Bloomberg Businessweek
Global Economics
More Americans Work in the Underground Economy
March 28, 2013
When
Kevin Kalmes received a foreclosure notice on her home after being
unemployed for more than two years, she says she started selling the
contents of her basement. “Then I just kept the basement sale open,
forever, without getting permits,” says Kalmes, 61, who lives in
Chicago. She started selling items on behalf of family, friends, and
neighbors in what she dubbed the “Little Shop of Hoarders.”
Such arrangements, while providing a safety net of last resort, also may provide answers to puzzling discrepancies in economic data. Retail sales have outpaced gains in reported income for almost four years, says Bernard Baumohl, chief global economist at the Economic Outlook Group. “There could very well be a much larger than expected underground economy at work here that is making a contribution,” he says.
Kalmes’s entry into the shadow economy came after losing her job of 13 years as a production manager for Paris Presents, a distributor of bath and beauty products in Gurnee, Ill.

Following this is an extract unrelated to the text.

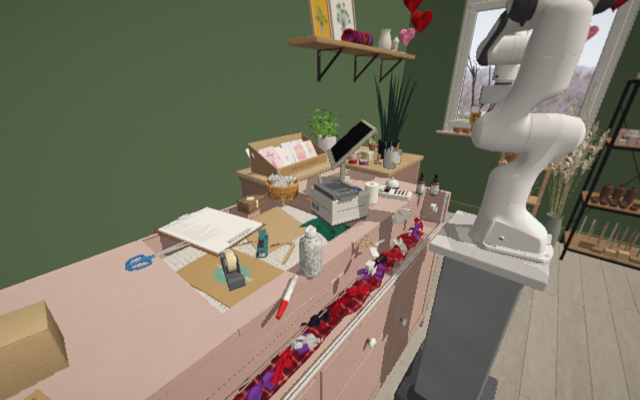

Kalmes says she oversaw the assembly of “all those gels and lotions and refreshers and gift baskets.” She even flew to China to train workers in a factory. On March 17, 2010, her job was outsourced to the people she’d trained, she says. The company confirms Kalmes worked there.
Mitchell Hirsch, an advocate for unemployed workers with the New York-based National Employment Law Project, has heard stories of the unemployed entering the shadow economy with increasing frequency. Such informal work “is definitely more significant than before the recession,” he says. “They’re finding in some cases very creative ways to get some kind of income legally.”

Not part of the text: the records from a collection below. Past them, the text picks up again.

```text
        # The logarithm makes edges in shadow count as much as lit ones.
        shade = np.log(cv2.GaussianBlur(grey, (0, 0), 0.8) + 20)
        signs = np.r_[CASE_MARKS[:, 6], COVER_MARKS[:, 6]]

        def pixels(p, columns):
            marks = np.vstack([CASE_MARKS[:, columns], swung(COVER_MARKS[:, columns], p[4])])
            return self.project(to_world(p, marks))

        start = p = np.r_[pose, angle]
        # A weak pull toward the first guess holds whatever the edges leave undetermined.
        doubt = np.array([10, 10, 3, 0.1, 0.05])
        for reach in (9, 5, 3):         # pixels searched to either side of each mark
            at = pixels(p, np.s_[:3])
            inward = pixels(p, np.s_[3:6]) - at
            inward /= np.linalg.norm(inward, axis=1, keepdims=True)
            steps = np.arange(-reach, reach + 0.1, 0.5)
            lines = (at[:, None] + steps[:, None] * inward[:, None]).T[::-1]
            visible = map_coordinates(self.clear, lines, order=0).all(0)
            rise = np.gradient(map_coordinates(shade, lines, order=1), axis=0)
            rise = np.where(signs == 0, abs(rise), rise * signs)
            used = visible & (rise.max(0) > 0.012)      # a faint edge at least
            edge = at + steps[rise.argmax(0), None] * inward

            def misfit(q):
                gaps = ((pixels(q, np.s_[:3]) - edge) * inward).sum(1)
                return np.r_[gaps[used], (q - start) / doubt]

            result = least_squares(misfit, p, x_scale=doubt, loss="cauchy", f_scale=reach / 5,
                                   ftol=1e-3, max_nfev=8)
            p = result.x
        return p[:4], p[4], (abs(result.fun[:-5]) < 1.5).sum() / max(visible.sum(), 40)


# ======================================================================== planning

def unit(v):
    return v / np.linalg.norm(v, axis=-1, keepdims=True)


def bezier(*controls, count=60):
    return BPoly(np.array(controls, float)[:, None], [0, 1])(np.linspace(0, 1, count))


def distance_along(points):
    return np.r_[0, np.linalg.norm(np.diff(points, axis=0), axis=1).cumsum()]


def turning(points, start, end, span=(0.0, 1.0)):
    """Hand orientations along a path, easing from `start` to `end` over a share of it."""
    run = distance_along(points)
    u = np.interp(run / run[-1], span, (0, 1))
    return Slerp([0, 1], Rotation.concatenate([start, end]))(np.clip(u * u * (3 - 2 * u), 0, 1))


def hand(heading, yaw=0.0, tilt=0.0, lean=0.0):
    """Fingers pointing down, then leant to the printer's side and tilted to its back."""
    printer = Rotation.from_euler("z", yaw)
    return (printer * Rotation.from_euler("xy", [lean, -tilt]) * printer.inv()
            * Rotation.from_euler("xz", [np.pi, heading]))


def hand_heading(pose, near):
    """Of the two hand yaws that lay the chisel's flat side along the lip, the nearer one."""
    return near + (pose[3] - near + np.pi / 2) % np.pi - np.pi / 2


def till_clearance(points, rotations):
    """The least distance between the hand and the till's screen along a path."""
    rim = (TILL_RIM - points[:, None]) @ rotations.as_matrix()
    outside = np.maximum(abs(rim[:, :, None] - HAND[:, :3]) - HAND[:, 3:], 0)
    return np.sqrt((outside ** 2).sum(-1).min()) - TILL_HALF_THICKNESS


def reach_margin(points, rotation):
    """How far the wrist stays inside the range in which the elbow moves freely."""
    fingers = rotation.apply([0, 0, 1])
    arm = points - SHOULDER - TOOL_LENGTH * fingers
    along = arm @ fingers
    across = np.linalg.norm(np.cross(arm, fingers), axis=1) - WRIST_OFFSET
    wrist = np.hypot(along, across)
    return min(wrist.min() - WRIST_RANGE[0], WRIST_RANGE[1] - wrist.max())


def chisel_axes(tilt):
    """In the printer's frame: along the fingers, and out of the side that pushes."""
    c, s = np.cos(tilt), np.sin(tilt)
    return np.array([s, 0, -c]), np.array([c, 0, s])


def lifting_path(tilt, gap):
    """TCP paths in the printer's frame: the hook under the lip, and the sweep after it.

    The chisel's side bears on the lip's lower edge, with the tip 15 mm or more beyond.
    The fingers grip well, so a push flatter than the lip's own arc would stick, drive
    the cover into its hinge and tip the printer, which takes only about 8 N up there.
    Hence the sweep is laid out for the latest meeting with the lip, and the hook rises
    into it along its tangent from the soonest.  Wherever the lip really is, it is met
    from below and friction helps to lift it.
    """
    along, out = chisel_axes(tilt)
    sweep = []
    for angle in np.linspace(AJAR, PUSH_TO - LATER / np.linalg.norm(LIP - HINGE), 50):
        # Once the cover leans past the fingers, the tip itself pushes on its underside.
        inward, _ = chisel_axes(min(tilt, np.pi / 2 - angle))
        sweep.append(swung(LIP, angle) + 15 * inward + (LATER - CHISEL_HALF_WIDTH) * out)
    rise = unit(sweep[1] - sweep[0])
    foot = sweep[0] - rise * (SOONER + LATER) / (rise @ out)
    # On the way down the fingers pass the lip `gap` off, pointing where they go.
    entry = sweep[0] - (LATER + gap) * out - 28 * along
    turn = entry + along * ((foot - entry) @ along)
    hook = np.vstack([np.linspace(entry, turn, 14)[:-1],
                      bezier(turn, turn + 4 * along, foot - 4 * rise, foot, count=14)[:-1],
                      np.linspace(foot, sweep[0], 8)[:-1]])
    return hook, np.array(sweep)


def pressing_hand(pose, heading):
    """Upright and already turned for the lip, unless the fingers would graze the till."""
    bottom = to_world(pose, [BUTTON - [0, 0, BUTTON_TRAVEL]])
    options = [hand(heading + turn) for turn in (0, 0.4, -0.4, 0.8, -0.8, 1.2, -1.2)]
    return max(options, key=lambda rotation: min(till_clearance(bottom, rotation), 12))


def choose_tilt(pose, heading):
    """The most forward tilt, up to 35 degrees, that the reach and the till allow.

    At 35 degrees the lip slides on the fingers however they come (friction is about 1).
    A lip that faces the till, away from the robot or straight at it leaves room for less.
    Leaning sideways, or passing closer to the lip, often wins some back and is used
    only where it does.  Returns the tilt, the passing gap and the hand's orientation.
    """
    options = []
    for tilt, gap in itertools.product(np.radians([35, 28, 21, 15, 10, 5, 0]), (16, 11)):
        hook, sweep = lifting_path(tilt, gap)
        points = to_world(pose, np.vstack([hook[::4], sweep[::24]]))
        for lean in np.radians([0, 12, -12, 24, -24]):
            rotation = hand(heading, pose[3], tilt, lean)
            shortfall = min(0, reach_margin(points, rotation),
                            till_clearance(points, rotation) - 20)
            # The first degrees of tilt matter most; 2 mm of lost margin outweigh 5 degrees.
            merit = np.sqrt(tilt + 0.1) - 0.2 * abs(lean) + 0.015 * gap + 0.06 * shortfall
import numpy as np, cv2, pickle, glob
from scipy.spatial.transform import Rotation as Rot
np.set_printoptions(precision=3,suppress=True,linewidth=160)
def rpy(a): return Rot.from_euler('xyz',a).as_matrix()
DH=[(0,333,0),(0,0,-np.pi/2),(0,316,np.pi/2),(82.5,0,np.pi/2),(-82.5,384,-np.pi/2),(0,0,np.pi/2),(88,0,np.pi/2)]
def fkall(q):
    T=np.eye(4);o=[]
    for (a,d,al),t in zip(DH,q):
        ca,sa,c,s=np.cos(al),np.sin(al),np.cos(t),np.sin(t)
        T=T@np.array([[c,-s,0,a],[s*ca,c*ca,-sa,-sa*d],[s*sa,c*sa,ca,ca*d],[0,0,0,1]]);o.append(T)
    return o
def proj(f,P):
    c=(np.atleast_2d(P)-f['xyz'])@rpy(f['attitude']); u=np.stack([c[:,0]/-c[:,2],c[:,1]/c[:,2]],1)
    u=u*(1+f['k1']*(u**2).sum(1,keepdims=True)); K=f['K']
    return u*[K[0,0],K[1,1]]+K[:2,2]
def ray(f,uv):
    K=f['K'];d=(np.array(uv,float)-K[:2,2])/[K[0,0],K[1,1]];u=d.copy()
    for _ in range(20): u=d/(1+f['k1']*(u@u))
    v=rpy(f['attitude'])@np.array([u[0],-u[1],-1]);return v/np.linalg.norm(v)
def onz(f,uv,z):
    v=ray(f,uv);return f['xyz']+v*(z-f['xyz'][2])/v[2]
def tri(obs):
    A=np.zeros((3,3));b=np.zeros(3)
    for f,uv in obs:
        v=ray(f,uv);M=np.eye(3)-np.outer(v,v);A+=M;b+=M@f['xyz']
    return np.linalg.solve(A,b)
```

In a paper last year, two economists estimated that 18 percent to 19 percent of income nationwide is not reported to the Internal Revenue Service. “The estimated $2 trillion of unreported income gives rise to an annual tax gap of $450 billion to $500 billion,” wrote Richard Cebula, a professor of finance at Jacksonville University in Florida, and Edgar Feige, a professor of economics at the University of Wisconsin at Madison.
The underground economy runs on cash, which can’t be traced. The total number of physical bills has surged since the onset of the recession, reaching a record $1.18 trillion on March 13, up from $803 billion in 2007, according to the Federal Reserve. More than half of that cash may be held in other countries. Still, even if part of this cash hoard remains in the U.S., it illustrates the informal economy’s growth.
A robust economy that operates on the books is the best way to shrink the economy that doesn’t. “As consumers continue to increase spending, companies will see their sales increase, earnings will rise, hopefully it will generate more hiring that will bring in some of the people stuck in the shadow economy,” Baumohl says.
For her part, Kalmes won’t be able to save her house: She’s trying to avoid foreclosure by unloading it in a short sale. She just wants to bring her basement shop out of the shadows. “I’m hoping to incorporate the business,” she says, perhaps covering the incorporation costs with the money she’ll start to receive when she becomes eligible for Social Security in August. “I’m looking for a tiny storefront, maybe 900 small feet. It could be something little and wonderful for the neighborhood.”
The bottom line: The $2 trillion in unreported income from the underground economy results in unpaid taxes of as much as $500 billion.